HRW: Turkiye responsible for abuses in north Syria
  • HRW: Turkiye ‘bears responsibility for the serious abuses and potential war crimes committed by members of its own forces and local armed groups it supports’ in Syria’s north’

BEIRUT: Turkiye bears responsibility for human rights abuses and violations of land and property rights in swathes of northern Syria it controls alongside its proxies, a Human Rights Watch report said Thursday.
Since 2016, Turkiye has carried out successive ground operations to expel the Kurdish-led Syrian Democratic Forces (SDF) from Syria’s north, with its proxies now controlling two large border strips.
Turkiye “bears responsibility for the serious abuses and potential war crimes committed by members of its own forces and local armed groups it supports” in Syria’s north, HRW said in its report.
Turkish officials in Syria’s north have in some cases “been directly involved in apparent war crimes,” with Turkish forces and intelligence agencies involved “in carrying out and overseeing abuses,” the report said.
Abuses and violations are “most often directed at Kurdish civilians and anyone else perceived to have ties to Kurdish-led forces,” HRW said.
Kurdish women detainees have reported sexual violence including rape, while children as young as six months old have been detained with their mothers, the report said.
Ankara views the Kurdish People’s Protection Units (YPG) that dominate the SDF as an offshoot of the Kurdistan Workers’ Party (PKK), which it considers a terrorist group.
The military police and the myriad rebel factions of the Syrian National Army (SNA), both backed by Ankara, “have arbitrarily arrested and detained, forcibly disappeared, tortured and otherwise ill-treated, and subjected to unfair military trials scores of people with impunity,” HRW said.

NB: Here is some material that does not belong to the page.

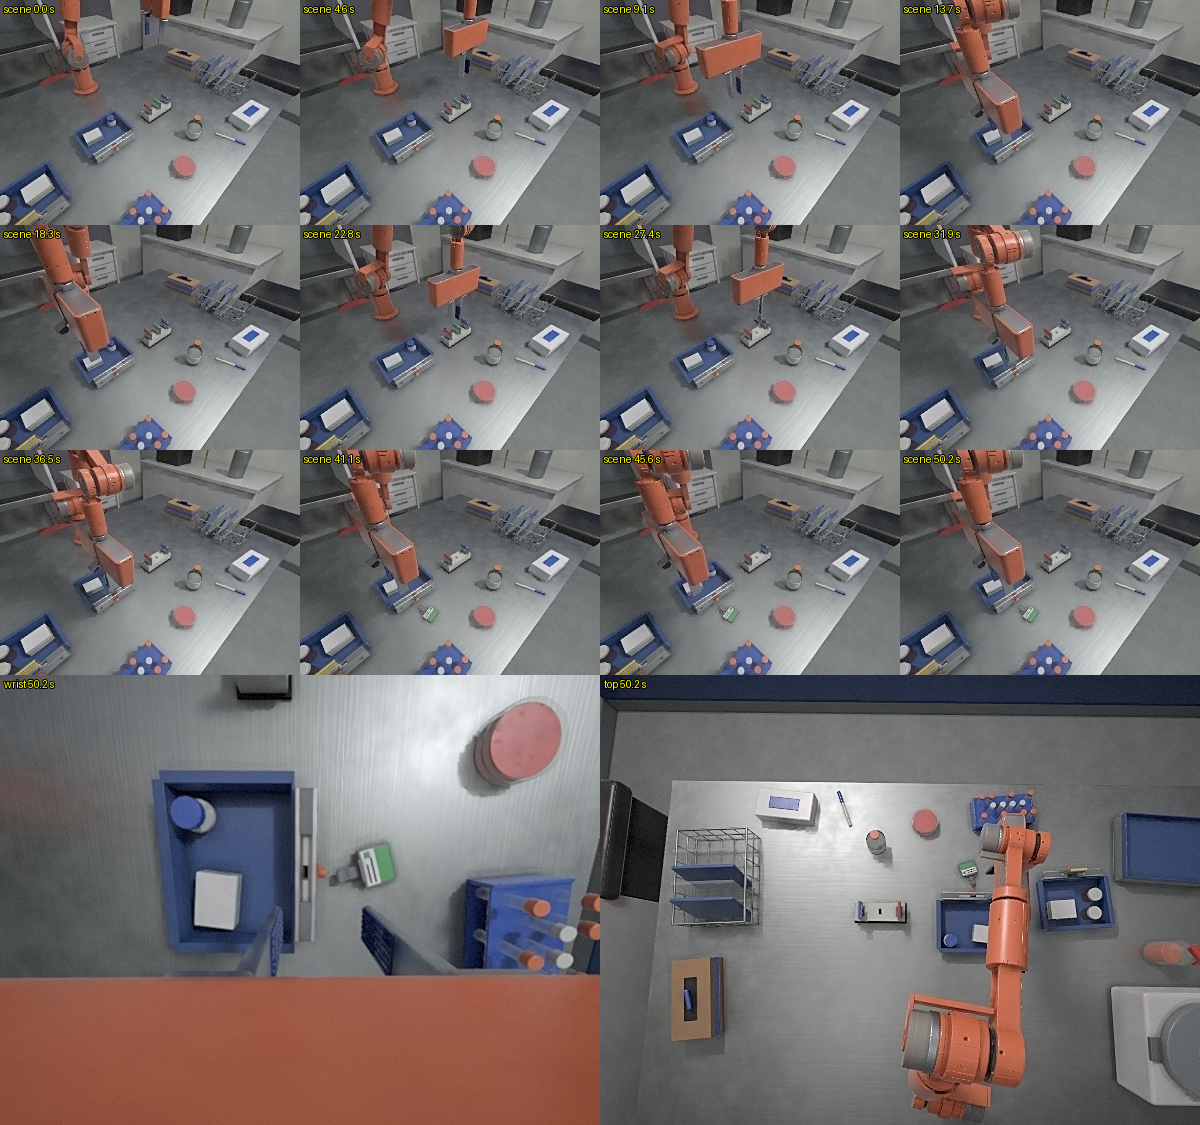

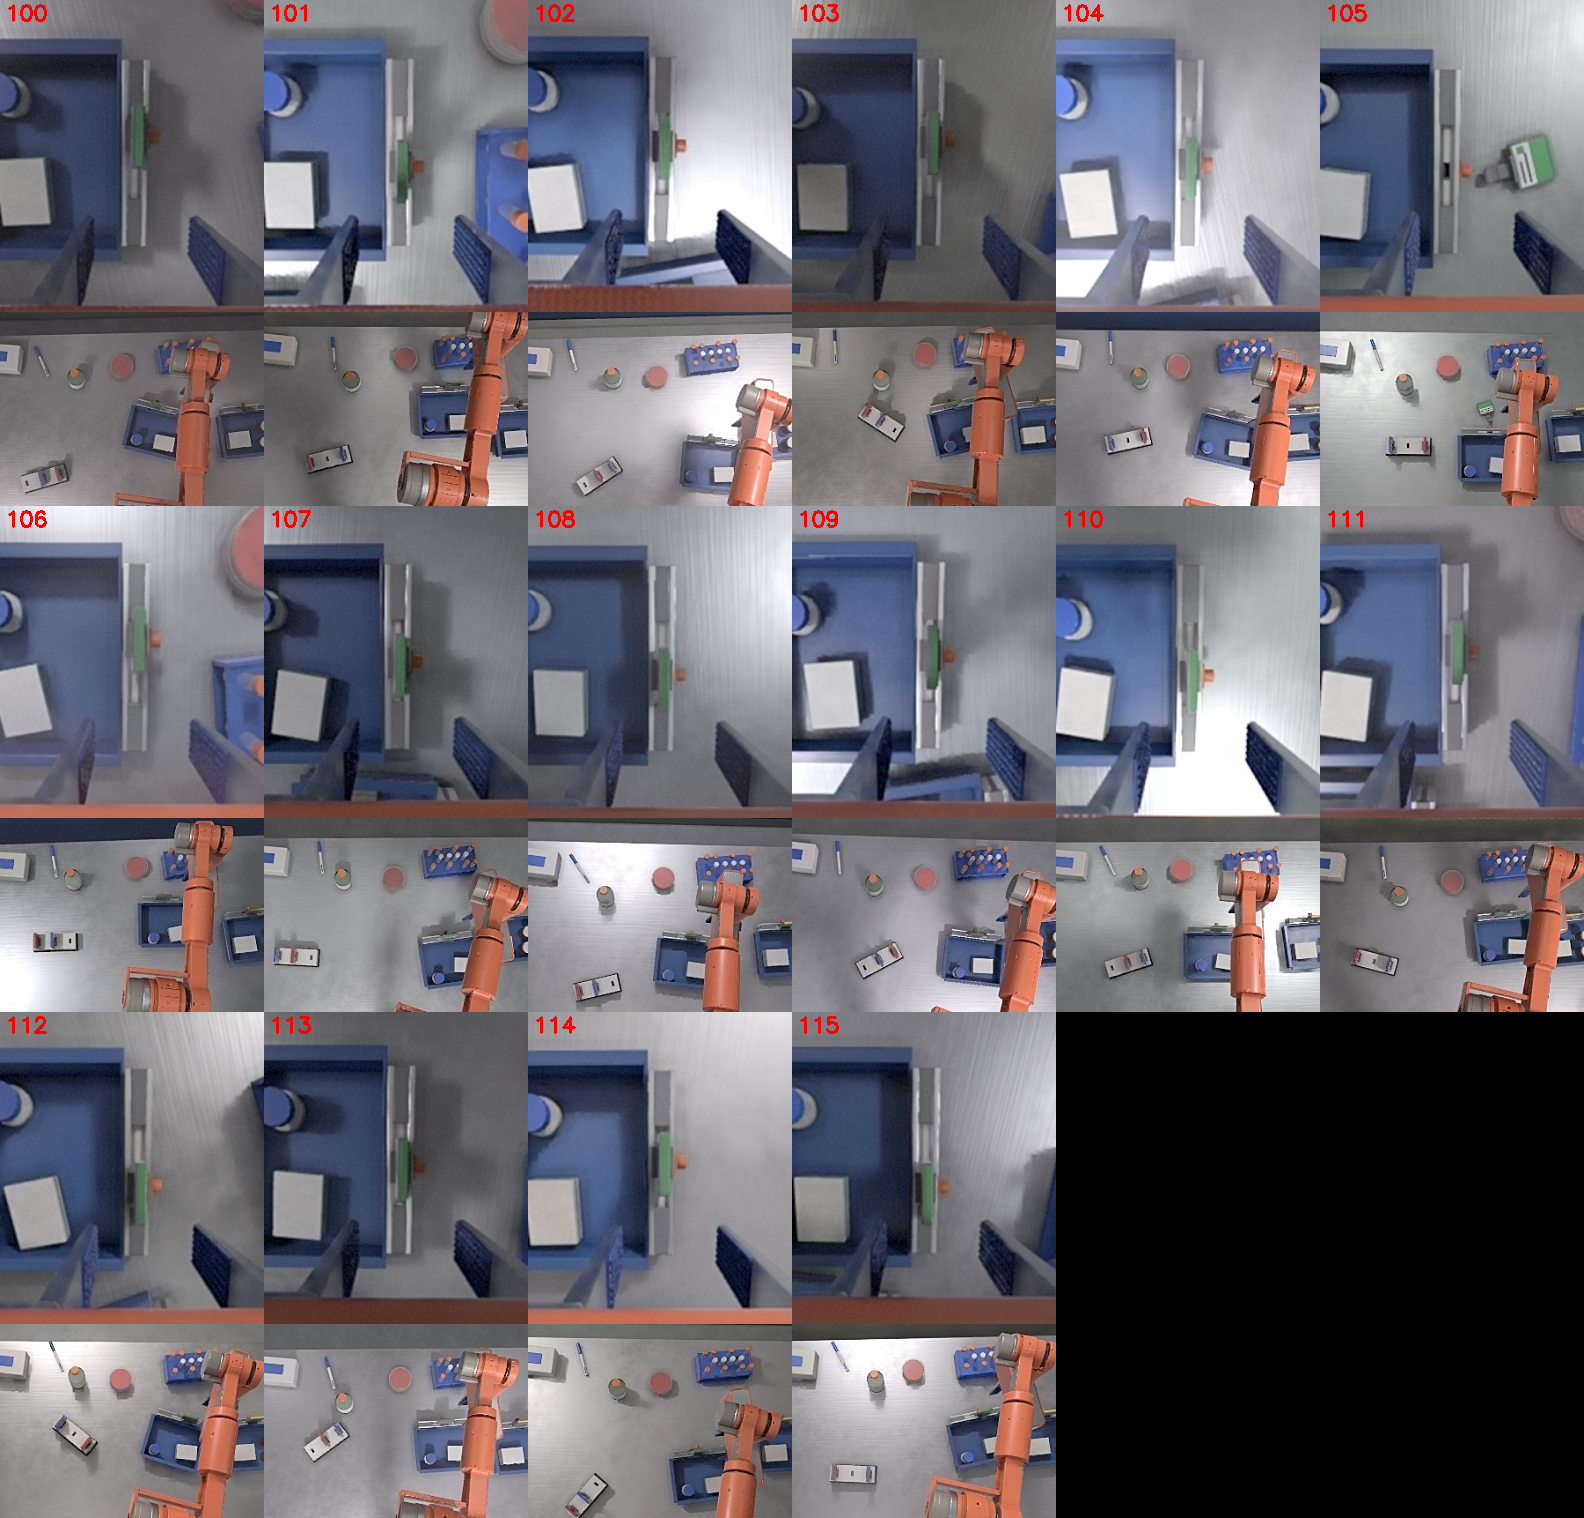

A Syrian who formerly lived under SNA rule told HRW: “Everything is by the power of the weapon.”
The rights group has also accused Ankara of having “summarily deported thousands of Syrian refugees” from Turkiye to areas under its control in Syria.
In July 2023 alone, Ankara sent back more than 1,700 Syrians into the Tal Abyad border area, the report said.

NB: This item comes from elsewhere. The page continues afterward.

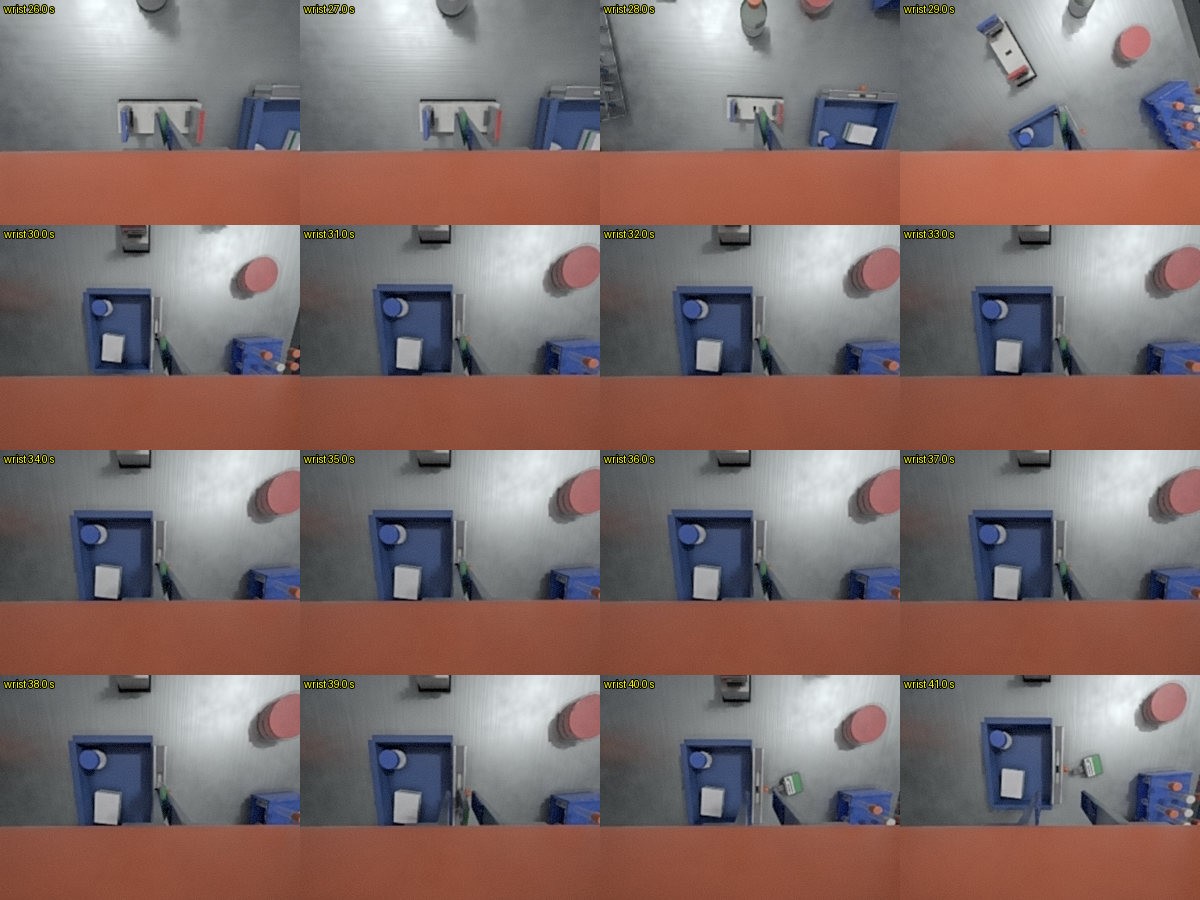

Hundreds of thousands of residents in northeast Syria’s Turkish-controlled border strip have been displaced from their homes, with SNA factions looting, pillaging, and seizing their properties, the report said.
“The hardest thing for me was standing in front of my house and not being able to enter it,” a displaced Yazidi man from Ras Al-Ain told HRW.
Turkiye and its proxies “should grant independent investigative bodies immediate and unhindered access to territories under their control,” the rights group said.
Syria’s war has killed more than 500,000 people and displaced millions since it erupted in 2011 with Damascus’s brutal repression of anti-government protests.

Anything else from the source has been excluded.